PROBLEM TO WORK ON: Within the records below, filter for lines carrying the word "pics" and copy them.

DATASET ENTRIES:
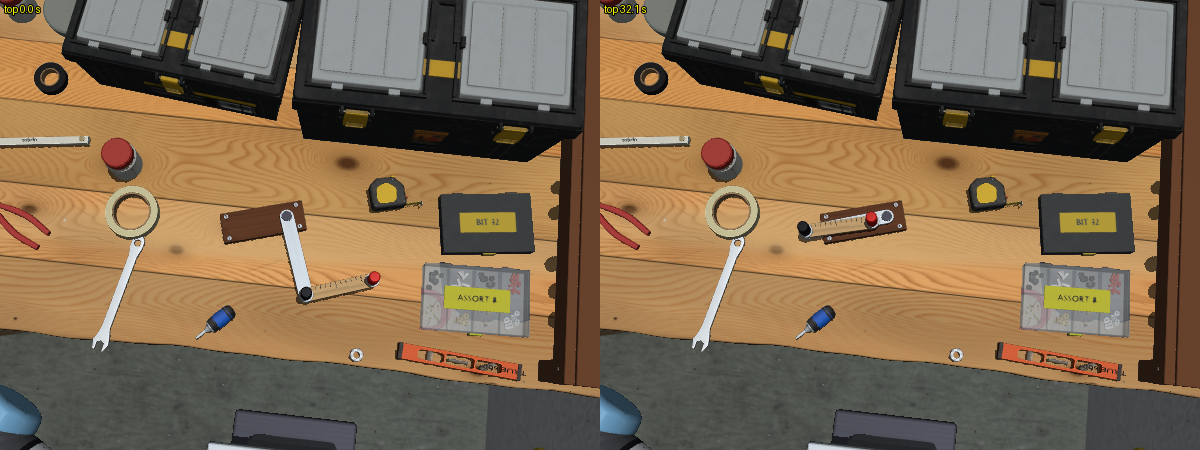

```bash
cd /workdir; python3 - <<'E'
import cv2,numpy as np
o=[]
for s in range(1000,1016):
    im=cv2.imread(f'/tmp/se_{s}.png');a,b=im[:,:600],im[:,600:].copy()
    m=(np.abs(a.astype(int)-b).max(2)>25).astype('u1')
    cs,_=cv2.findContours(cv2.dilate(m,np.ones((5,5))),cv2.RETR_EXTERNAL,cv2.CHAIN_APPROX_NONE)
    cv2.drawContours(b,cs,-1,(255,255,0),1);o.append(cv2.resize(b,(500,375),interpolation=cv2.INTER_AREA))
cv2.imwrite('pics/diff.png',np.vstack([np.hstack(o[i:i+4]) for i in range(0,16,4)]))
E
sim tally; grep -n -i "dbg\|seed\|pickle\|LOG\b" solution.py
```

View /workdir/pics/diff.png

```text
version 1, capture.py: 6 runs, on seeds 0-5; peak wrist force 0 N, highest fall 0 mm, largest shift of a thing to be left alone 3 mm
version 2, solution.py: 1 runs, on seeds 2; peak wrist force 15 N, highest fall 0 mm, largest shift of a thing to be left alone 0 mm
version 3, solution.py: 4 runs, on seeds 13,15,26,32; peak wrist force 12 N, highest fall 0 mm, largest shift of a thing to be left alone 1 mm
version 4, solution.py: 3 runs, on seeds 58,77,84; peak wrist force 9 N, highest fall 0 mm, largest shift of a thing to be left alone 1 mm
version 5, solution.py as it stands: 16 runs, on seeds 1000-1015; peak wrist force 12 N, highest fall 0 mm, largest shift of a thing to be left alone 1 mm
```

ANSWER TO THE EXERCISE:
cv2.imwrite('pics/diff.png',np.vstack([np.hstack(o[i:i+4]) for i in range(0,16,4)]))
View /workdir/pics/diff.png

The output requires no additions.